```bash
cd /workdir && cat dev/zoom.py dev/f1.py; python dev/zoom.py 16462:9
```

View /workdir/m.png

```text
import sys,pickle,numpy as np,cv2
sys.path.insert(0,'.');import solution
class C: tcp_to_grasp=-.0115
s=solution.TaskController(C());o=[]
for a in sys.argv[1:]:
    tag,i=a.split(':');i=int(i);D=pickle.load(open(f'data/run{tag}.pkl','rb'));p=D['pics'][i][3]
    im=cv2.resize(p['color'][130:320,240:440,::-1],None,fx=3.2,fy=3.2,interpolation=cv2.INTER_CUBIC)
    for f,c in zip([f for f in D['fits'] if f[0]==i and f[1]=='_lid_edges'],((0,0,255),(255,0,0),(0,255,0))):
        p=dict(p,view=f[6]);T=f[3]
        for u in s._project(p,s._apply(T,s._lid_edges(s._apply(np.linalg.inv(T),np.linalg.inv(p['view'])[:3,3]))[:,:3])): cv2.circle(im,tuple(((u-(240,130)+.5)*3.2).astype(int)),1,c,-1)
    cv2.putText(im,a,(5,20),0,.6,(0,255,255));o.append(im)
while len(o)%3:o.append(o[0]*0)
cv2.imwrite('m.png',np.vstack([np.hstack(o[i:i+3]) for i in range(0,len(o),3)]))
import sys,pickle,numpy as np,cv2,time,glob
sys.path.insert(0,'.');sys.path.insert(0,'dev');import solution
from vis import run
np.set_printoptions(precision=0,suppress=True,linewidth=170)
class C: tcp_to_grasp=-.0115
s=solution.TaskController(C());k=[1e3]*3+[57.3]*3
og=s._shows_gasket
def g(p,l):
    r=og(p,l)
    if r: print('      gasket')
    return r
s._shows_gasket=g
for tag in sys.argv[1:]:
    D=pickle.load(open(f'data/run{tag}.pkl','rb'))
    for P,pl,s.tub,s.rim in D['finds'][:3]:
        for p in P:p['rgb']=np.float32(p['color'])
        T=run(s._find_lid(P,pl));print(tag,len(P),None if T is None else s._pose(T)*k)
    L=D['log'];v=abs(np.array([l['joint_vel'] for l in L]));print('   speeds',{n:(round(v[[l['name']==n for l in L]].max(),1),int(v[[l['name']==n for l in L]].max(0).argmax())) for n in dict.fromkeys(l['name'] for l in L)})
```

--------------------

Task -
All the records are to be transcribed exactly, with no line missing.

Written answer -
```bash
cd /workdir && cat dev/zoom.py dev/f1.py; python dev/zoom.py 16462:9
```

View /workdir/m.png

```text
import sys,pickle,numpy as np,cv2
sys.path.insert(0,'.');import solution
class C: tcp_to_grasp=-.0115
s=solution.TaskController(C());o=[]
for a in sys.argv[1:]:
    tag,i=a.split(':');i=int(i);D=pickle.load(open(f'data/run{tag}.pkl','rb'));p=D['pics'][i][3]
    im=cv2.resize(p['color'][130:320,240:440,::-1],None,fx=3.2,fy=3.2,interpolation=cv2.INTER_CUBIC)
    for f,c in zip([f for f in D['fits'] if f[0]==i and f[1]=='_lid_edges'],((0,0,255),(255,0,0),(0,255,0))):
        p=dict(p,view=f[6]);T=f[3]
        for u in s._project(p,s._apply(T,s._lid_edges(s._apply(np.linalg.inv(T),np.linalg.inv(p['view'])[:3,3]))[:,:3])): cv2.circle(im,tuple(((u-(240,130)+.5)*3.2).astype(int)),1,c,-1)
    cv2.putText(im,a,(5,20),0,.6,(0,255,255));o.append(im)
while len(o)%3:o.append(o[0]*0)
cv2.imwrite('m.png',np.vstack([np.hstack(o[i:i+3]) for i in range(0,len(o),3)]))
import sys,pickle,numpy as np,cv2,time,glob
sys.path.insert(0,'.');sys.path.insert(0,'dev');import solution
from vis import run
np.set_printoptions(precision=0,suppress=True,linewidth=170)
class C: tcp_to_grasp=-.0115
s=solution.TaskController(C());k=[1e3]*3+[57.3]*3
og=s._shows_gasket
def g(p,l):
    r=og(p,l)
    if r: print('      gasket')
    return r
s._shows_gasket=g
for tag in sys.argv[1:]:
    D=pickle.load(open(f'data/run{tag}.pkl','rb'))
    for P,pl,s.tub,s.rim in D['finds'][:3]:
        for p in P:p['rgb']=np.float32(p['color'])
        T=run(s._find_lid(P,pl));print(tag,len(P),None if T is None else s._pose(T)*k)
    L=D['log'];v=abs(np.array([l['joint_vel'] for l in L]));print('   speeds',{n:(round(v[[l['name']==n for l in L]].max(),1),int(v[[l['name']==n for l in L]].max(0).argmax())) for n in dict.fromkeys(l['name'] for l in L)})
```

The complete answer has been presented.